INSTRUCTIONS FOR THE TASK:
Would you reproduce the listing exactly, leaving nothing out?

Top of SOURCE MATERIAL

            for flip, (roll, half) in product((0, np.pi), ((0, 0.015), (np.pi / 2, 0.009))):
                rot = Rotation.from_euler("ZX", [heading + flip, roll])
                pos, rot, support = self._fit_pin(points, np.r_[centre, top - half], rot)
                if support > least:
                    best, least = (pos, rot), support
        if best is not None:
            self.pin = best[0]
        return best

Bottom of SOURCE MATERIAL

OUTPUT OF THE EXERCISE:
            for flip, (roll, half) in product((0, np.pi), ((0, 0.015), (np.pi / 2, 0.009))):
                rot = Rotation.from_euler("ZX", [heading + flip, roll])
                pos, rot, support = self._fit_pin(points, np.r_[centre, top - half], rot)
                if support > least:
                    best, least = (pos, rot), support
        if best is not None:
            self.pin = best[0]
        return best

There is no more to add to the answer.